Gravity has also been at the heart of our own efforts to understand the nature of reality, from Newton’s formulation of the universal law of gravity to Einstein’s theory of relativity. Today gravity lies at the centre of new problems in science, and holds the key to uncovering what may be the ultimate theory of physics.

For something that has had such a profound effect on humanity, gravity is surprisingly weak. Of the four fundamental forces known to physics, gravity is by far the weakest. This weakness can easily be demonstrated — the magnetic force of a small fridge magnet can easily lift a pin into the air, thus defeating the gravitational force of an entire planet.

The weakness of the gravitational force means it can be almost completely ignored at the level of atoms and molecules. It is only when we look at very big objects — planets, stars and galaxies, that gravity starts to matter. While the other fundamental forces fade away over short distances, the force of gravity can be felt from one side of the galaxy to the other.

Humans have known about gravity, or at least the effects of gravity, since the most ancient times. The basic fact that things fall down when dropped is known to everyone, and would have been obvious even in the Stone Age. Ancient civilizations in Greece and India developed a basic understanding of the nature of gravity, and knew that falling objects accelerate, but were unable to apply these ideas to the wider universe.

It was not until the Renaissance, and the days of Galileo, Kepler and Newton, that a truly scientific analysis of gravity was made. Experiments by Galileo demonstrated the counter-intuitive fact that all objects, regardless of how heavy they are, accelerate at the same rate when falling. And Kepler, working with observations of the planets, developed laws describing the motion of the planets around the Sun.

In 1687 Isaac Newton published a book, Philosophiæ Naturalis Principia Mathematica, summarising his three laws of motion, and the universal law of gravitation. For the first time gravity was expressed mathematically, and with this Newton was able to show that Kepler’s laws arose from a simple equation describing the force of gravity. Gravity was revealed as the force that shaped the universe, governed the motion of the stars and planets, and gave us seasons, tides and falling apples.
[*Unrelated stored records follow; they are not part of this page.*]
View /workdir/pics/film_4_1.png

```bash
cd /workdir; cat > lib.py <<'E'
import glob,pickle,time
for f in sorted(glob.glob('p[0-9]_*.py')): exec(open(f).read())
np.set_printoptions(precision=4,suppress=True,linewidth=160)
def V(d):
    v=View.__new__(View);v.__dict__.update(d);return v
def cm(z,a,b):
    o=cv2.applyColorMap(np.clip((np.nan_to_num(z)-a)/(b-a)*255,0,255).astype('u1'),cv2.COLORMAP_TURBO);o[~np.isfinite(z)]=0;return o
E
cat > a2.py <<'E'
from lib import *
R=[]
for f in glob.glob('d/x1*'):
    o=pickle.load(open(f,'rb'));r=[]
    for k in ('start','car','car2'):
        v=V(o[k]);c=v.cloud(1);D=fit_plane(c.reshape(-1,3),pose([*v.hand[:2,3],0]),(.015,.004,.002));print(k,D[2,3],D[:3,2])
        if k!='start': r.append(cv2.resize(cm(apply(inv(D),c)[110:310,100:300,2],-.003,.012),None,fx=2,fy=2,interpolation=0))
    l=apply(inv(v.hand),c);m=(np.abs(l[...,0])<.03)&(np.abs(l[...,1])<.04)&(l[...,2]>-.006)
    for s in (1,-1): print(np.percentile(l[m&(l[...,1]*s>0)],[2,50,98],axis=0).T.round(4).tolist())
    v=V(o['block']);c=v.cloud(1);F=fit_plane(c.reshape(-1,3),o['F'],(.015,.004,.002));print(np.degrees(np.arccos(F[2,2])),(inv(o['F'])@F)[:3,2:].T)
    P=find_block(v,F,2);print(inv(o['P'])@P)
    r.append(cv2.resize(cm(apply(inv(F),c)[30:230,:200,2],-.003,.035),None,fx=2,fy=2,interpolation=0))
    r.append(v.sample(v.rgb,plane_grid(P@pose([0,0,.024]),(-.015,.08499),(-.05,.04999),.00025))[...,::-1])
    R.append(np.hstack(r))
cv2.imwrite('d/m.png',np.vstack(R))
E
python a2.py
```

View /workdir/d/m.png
Over the next two centuries scientists built on Newton’s laws to develop what is now known as Classical Physics. These scientists had tremendous success in describing and predicting the natural world. Astronomers, noticing discrepancies in the orbit of Uranus, were able to use classical physics to predict the position of an eighth planet further out in the Solar System, predictions that led to the discovery of Neptune in 1846.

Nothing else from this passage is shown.